Tak ayal, hal ini ditentang kelompok-kelompok masyarakat. "Saya bersimpati, mengecam dan mengutuk tindakan terorisme. Tapi saya khawatir, ada kampanye RUU Intelejen untuk disahkan dalam pidato itu," ungkap Direktur Eksekutif Komisi untuk Orang Hilang dan korban Tindak Kekerasan (Kontras), Haris Azhar saat berbincang dengan detikcom, Senin (26/9/2011). 
Menurut Haris, pernyataan Presiden SBY merupakan tiket gratis supaya RUU Intelejen disahkan. Terorisme sebagai bentuk kejahatan serius harus ditumpas tapi bukan dengan cara potong kompas mensahkan RUU Intelejen. 

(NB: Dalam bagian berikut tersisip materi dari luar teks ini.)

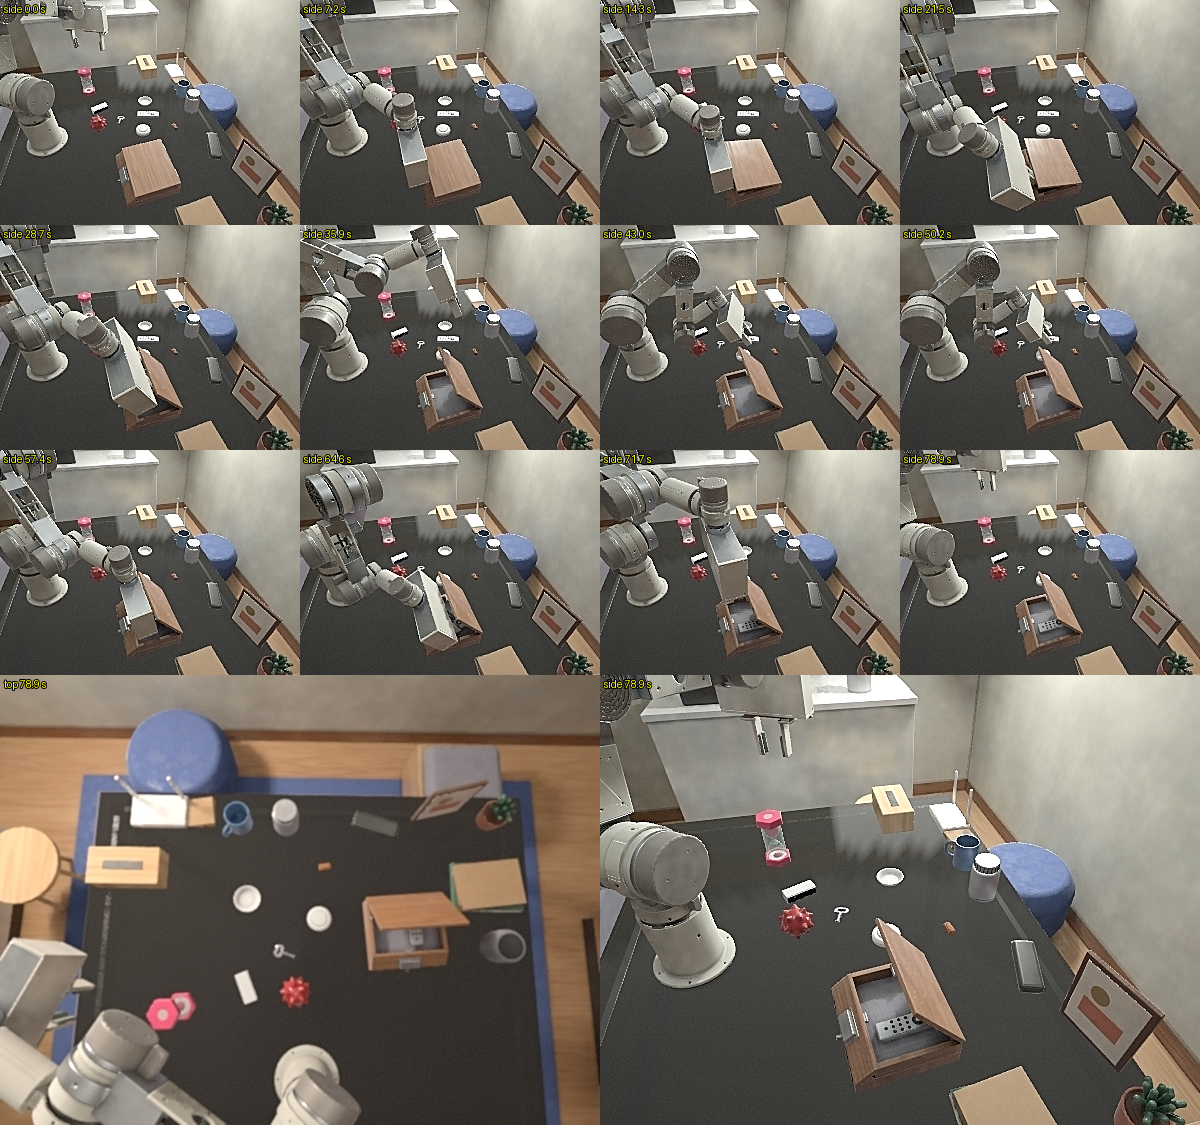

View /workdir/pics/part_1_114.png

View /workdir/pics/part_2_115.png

"Jangan jadi jalan pintas dengan mengambil jalan pintas hanya untuk merespon terorisme," terang Azhar.

Apalagi, saat ini ruang gerak aparat sudah diatur dalam KUHAP, UU Kepolisian atau UU Terorisme itu sendiri. Namun dengan adanya RUU Intelejen, para telik sandi ini bisa menangkap orang tanpa penghormatan terhadap HAM seperti yang tertuang dalam KUHAP. Sehingga tidak ada alasan meloloskan RUU Intelejen karena kasus terorisme tersebut.

"Saya khawatir, wajarlah tindakan terorisme karena intelijen lemah. Intelijen lemah karena tidak ada aturannya. Lalu dijawab dengan RUU Intelejen," tuntas Azhar.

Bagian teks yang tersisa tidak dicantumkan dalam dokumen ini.